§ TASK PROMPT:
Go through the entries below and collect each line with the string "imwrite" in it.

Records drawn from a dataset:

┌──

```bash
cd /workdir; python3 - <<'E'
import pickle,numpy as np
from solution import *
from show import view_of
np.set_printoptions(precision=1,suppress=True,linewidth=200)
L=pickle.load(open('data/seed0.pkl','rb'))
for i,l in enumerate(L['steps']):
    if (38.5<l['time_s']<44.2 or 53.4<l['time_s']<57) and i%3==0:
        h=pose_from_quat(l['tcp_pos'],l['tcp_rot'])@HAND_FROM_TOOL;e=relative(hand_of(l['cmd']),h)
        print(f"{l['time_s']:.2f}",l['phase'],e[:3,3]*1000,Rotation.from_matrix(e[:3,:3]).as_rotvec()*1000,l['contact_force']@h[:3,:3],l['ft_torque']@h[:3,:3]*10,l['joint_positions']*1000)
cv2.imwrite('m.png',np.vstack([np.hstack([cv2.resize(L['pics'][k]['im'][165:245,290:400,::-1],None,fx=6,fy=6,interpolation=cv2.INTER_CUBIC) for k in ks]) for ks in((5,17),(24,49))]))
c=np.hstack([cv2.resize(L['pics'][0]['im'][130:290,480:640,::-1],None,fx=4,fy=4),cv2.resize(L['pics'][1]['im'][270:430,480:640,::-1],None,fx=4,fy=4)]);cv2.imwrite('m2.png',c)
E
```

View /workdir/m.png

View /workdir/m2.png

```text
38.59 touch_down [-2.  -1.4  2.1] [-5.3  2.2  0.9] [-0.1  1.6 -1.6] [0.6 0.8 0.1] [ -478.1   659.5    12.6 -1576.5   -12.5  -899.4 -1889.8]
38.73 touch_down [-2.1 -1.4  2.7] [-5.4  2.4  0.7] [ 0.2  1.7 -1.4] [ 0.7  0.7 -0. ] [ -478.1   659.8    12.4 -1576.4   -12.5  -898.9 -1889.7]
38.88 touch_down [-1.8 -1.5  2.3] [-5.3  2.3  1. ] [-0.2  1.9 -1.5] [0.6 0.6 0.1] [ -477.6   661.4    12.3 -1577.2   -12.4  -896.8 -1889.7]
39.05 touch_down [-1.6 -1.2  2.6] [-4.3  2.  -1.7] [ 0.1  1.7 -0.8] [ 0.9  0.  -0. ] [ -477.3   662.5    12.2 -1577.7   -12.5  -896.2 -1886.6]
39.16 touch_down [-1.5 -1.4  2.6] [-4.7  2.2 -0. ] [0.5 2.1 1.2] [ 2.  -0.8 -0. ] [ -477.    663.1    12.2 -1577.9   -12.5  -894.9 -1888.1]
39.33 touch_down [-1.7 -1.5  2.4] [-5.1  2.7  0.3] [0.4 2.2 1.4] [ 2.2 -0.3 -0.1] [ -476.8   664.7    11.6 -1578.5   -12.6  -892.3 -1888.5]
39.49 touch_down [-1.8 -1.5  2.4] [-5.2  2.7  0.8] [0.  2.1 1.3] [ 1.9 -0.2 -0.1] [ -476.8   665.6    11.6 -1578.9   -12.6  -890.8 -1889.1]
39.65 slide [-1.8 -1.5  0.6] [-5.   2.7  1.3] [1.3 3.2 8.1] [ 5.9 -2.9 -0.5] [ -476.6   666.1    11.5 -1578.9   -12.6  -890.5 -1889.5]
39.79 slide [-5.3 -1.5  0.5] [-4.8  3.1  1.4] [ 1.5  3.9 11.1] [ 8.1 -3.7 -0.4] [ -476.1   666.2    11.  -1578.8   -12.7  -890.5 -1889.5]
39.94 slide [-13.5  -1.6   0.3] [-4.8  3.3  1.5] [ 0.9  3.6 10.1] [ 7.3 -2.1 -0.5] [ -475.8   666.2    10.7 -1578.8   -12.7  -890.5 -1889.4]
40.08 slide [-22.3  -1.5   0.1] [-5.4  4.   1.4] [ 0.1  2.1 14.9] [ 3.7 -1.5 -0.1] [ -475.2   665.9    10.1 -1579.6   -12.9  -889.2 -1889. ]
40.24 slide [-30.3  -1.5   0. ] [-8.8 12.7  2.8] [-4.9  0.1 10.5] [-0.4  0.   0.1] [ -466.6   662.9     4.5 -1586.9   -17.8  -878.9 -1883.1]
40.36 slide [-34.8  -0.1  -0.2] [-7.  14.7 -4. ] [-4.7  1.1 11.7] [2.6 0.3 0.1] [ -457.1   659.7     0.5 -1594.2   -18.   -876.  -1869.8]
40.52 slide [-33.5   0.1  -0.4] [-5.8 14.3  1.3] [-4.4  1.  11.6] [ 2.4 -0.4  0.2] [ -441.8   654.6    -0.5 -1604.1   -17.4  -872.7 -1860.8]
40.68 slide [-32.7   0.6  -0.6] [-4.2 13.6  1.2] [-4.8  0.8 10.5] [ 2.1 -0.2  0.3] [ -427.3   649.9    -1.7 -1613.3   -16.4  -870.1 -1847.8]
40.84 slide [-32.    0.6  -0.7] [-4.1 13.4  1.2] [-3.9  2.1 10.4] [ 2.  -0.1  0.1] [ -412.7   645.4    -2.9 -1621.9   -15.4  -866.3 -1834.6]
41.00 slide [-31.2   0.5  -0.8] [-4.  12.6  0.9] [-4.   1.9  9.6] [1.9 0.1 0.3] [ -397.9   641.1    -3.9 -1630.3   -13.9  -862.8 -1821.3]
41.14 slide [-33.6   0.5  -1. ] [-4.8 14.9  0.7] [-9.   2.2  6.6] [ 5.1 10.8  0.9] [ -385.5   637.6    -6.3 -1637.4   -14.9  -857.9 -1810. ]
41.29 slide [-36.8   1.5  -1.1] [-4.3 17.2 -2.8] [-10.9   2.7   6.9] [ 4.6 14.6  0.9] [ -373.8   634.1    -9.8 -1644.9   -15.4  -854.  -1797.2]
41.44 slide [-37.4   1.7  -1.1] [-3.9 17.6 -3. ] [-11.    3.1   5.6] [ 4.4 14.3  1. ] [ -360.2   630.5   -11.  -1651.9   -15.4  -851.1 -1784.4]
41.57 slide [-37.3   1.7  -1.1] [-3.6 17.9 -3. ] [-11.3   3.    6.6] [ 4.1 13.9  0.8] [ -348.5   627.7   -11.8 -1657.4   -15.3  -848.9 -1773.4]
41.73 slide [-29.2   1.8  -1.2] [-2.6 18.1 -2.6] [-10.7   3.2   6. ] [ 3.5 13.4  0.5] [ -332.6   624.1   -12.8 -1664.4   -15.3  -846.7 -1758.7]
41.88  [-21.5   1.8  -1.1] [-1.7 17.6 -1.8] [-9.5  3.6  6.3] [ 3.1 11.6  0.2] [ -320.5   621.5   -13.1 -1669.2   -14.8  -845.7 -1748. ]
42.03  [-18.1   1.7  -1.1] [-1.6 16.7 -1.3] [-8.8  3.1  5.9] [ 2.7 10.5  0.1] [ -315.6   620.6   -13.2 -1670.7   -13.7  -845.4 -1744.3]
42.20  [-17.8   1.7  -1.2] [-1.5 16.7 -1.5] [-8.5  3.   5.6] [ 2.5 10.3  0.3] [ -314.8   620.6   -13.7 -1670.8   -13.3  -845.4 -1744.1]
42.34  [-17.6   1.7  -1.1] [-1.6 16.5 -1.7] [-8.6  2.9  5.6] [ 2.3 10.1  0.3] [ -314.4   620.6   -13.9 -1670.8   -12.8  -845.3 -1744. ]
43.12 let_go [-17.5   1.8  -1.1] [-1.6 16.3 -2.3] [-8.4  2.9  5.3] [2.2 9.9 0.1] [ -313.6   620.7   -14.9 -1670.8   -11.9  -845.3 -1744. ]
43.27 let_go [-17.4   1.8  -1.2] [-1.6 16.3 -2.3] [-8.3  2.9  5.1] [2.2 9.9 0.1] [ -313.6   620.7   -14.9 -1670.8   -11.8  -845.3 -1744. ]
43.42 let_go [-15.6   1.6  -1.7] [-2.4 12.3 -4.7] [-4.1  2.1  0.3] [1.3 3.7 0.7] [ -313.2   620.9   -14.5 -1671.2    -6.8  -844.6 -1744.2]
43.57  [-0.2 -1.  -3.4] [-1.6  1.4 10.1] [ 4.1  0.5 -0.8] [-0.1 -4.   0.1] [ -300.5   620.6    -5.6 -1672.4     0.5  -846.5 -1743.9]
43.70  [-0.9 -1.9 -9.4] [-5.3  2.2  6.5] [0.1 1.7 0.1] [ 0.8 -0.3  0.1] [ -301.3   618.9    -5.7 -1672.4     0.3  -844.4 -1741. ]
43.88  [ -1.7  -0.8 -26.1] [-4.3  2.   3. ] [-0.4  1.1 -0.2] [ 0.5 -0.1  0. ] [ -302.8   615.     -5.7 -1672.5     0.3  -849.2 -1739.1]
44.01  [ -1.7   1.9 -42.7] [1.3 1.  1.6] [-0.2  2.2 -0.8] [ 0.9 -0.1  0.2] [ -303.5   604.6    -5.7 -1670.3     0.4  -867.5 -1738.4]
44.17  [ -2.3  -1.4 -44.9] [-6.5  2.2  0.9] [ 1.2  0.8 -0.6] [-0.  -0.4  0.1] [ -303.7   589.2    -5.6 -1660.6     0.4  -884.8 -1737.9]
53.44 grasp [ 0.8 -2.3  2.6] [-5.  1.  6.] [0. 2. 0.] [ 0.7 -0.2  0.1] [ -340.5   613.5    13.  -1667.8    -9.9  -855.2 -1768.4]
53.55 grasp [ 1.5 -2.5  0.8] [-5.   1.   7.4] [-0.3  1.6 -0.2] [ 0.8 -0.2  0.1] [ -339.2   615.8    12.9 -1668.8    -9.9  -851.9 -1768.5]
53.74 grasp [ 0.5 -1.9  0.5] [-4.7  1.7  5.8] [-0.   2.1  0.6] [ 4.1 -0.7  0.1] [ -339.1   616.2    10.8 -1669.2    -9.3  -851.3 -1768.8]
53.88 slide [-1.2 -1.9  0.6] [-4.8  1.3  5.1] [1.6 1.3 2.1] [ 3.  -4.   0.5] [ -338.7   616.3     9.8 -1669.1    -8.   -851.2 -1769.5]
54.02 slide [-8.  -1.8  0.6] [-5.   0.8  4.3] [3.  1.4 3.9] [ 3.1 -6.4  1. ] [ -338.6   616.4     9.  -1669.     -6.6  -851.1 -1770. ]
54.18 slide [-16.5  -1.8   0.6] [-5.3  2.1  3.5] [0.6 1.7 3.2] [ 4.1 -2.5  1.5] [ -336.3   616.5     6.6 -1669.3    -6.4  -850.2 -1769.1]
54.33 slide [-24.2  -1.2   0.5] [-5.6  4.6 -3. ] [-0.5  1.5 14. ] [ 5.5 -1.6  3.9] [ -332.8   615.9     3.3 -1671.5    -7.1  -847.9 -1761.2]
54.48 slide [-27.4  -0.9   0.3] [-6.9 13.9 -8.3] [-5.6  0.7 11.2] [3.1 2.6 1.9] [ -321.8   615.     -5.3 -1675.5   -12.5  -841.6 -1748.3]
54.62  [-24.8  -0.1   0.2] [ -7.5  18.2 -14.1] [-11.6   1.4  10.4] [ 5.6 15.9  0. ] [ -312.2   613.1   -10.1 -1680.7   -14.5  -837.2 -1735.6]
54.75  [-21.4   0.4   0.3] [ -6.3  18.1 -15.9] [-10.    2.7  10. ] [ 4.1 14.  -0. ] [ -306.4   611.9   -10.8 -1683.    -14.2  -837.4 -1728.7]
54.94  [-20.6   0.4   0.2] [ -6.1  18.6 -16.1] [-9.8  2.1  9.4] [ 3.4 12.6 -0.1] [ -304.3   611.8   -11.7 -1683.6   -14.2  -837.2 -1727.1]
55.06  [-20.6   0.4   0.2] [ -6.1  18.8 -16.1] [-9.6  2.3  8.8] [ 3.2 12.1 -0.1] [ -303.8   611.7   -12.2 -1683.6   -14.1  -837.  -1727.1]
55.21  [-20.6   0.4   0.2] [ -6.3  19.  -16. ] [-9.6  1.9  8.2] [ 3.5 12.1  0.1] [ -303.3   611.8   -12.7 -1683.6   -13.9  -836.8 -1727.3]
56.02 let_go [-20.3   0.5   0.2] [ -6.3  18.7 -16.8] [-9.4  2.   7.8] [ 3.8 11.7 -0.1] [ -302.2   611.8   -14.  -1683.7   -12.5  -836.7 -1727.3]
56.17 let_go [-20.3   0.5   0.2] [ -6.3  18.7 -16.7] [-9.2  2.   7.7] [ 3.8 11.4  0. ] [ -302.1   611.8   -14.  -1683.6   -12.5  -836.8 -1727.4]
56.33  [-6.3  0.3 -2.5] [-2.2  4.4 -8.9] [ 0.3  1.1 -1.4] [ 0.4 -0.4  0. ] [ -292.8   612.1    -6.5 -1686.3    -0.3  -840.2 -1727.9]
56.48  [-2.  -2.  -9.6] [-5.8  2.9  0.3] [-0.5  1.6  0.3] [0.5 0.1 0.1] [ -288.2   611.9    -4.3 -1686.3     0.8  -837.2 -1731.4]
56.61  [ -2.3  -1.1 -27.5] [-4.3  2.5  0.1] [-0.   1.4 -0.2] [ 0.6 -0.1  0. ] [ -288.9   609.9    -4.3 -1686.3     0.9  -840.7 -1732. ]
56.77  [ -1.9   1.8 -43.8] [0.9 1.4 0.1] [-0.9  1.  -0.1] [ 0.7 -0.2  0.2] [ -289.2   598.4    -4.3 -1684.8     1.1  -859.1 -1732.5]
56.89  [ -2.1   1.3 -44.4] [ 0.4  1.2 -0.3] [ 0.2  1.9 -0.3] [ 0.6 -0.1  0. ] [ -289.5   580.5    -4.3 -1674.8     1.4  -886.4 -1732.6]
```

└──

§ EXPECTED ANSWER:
cv2.imwrite('m.png',np.vstack([np.hstack([cv2.resize(L['pics'][k]['im'][165:245,290:400,::-1],None,fx=6,fy=6,interpolation=cv2.INTER_CUBIC) for k in ks]) for ks in((5,17),(24,49))]))
c=np.hstack([cv2.resize(L['pics'][0]['im'][130:290,480:640,::-1],None,fx=4,fy=4),cv2.resize(L['pics'][1]['im'][270:430,480:640,::-1],None,fx=4,fy=4)]);cv2.imwrite('m2.png',c)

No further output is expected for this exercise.